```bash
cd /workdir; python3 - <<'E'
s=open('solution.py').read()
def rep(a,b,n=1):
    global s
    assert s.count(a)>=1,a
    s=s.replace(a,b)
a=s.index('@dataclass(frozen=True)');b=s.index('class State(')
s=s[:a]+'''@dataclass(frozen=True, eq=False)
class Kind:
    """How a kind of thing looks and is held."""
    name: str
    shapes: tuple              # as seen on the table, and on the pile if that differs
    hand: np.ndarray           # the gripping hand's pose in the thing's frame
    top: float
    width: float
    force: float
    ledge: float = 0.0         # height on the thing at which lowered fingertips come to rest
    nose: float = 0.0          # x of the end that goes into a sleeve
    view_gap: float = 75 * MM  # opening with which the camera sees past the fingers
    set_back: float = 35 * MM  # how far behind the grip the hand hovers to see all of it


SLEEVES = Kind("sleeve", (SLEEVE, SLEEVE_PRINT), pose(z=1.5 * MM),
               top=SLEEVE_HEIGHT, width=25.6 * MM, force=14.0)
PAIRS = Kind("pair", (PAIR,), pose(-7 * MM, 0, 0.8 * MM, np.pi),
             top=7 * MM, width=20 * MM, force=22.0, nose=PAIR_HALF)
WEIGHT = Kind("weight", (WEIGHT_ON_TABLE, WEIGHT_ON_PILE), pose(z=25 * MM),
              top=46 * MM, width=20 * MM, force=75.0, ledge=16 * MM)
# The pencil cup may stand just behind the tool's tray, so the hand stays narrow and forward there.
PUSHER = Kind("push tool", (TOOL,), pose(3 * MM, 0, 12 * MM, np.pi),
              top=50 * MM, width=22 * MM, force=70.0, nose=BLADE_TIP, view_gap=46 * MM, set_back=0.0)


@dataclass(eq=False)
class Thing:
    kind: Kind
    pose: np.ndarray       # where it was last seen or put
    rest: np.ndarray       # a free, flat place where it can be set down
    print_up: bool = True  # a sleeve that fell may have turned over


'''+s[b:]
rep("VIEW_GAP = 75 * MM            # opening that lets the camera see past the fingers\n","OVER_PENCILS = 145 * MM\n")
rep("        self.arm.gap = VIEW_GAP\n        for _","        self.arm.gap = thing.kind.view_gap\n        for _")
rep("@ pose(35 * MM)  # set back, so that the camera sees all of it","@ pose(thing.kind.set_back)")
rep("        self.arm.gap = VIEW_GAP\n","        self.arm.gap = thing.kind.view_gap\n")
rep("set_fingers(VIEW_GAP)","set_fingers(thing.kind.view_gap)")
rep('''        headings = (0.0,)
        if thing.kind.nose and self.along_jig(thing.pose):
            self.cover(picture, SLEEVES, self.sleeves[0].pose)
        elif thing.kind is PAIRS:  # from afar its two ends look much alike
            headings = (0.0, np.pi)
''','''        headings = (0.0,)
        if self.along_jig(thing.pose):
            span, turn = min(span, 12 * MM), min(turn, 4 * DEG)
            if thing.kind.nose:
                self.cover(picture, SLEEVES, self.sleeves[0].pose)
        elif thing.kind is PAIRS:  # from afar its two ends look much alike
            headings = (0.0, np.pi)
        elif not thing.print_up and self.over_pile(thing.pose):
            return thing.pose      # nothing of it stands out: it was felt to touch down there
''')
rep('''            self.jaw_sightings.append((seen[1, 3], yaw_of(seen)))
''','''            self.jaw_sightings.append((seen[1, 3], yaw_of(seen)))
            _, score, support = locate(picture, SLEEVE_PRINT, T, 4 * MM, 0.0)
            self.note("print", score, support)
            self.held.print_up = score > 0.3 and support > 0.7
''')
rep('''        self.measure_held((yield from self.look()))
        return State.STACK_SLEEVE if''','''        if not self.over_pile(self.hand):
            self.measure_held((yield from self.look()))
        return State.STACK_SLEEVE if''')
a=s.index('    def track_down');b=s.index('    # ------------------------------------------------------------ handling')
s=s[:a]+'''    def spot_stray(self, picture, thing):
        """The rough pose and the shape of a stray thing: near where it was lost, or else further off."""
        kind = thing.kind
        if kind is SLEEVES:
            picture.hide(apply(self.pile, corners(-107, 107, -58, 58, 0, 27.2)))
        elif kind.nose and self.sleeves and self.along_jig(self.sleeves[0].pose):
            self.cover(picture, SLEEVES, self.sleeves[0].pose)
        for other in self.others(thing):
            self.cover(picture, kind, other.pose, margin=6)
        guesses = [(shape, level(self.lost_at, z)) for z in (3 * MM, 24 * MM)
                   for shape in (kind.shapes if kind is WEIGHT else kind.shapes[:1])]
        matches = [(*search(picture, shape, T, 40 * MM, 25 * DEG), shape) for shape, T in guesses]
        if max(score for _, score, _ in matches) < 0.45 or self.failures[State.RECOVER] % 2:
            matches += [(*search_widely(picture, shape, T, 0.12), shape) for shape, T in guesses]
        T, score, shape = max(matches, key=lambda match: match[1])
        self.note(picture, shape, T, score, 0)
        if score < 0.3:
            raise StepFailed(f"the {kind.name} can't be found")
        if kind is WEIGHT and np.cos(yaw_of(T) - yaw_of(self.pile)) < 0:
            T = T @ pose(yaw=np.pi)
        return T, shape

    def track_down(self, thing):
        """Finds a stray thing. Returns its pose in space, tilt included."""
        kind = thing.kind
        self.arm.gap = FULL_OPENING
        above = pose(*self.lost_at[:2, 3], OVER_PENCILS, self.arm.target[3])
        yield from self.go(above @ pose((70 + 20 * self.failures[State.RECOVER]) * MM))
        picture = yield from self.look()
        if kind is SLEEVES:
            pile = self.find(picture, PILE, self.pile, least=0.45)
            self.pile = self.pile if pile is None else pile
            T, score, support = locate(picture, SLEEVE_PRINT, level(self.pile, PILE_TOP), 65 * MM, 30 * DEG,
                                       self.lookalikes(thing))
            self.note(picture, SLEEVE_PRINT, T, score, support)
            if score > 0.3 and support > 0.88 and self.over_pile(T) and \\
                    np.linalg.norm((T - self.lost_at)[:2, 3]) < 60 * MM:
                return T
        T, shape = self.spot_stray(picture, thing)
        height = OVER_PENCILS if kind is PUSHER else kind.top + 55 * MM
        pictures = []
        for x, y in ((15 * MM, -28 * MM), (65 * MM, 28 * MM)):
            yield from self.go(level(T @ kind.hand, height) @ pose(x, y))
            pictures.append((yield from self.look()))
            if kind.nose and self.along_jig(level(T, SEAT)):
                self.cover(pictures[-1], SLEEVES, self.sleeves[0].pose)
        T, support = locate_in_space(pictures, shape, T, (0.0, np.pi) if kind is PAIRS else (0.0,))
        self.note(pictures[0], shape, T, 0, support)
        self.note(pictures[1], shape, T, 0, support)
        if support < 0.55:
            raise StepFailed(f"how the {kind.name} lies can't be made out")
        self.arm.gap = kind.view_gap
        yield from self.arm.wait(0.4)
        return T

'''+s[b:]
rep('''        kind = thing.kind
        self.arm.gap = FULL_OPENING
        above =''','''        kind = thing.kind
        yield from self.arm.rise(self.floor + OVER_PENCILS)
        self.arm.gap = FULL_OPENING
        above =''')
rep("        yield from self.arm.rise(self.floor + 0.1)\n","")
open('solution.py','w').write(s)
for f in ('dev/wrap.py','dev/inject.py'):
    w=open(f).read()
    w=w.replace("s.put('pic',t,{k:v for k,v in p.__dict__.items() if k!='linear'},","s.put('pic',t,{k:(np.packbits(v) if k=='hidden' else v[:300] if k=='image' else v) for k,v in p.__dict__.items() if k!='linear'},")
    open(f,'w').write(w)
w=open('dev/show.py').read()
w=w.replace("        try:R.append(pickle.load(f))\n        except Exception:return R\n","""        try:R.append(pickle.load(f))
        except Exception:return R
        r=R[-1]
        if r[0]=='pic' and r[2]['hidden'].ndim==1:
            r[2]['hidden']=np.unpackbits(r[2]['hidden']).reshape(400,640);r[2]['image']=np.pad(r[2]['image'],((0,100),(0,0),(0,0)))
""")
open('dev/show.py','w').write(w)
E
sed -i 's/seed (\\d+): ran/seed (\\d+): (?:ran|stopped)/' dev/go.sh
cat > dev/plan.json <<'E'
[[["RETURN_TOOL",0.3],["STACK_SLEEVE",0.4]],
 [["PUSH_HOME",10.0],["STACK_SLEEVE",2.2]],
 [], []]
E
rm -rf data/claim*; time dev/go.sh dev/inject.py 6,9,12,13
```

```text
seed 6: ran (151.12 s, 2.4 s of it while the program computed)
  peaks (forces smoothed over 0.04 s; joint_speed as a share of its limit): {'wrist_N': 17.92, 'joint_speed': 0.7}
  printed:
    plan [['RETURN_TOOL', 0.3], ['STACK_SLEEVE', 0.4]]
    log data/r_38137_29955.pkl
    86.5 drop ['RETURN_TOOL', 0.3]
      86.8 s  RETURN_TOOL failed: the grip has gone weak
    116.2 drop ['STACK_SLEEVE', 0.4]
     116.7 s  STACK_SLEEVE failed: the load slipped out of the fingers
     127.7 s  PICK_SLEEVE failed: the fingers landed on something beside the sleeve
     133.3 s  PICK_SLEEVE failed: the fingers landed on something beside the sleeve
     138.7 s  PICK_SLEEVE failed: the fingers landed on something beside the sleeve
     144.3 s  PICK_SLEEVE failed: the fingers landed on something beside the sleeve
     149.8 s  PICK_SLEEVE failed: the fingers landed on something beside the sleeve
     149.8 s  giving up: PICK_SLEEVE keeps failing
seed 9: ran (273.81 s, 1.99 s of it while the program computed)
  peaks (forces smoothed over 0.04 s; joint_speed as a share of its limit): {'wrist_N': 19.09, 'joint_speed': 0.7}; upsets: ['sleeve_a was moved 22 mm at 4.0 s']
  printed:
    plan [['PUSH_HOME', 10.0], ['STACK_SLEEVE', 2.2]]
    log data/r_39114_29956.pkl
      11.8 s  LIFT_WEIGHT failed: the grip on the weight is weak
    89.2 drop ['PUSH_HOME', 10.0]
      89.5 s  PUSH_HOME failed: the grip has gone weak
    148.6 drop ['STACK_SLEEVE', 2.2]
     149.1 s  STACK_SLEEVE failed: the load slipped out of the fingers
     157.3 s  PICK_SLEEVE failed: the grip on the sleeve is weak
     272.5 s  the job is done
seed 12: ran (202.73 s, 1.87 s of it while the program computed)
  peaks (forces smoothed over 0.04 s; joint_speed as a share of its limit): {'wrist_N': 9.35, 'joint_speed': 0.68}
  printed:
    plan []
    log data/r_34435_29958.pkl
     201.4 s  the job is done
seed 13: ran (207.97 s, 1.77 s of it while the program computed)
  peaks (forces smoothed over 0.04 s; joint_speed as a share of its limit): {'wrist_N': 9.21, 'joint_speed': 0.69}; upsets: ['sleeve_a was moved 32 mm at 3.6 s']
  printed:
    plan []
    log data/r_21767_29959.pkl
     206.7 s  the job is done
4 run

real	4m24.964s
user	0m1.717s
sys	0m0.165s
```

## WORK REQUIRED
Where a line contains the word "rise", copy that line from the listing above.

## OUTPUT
        yield from self.arm.rise(self.floor + OVER_PENCILS)
rep("        yield from self.arm.rise(self.floor + 0.1)\n","")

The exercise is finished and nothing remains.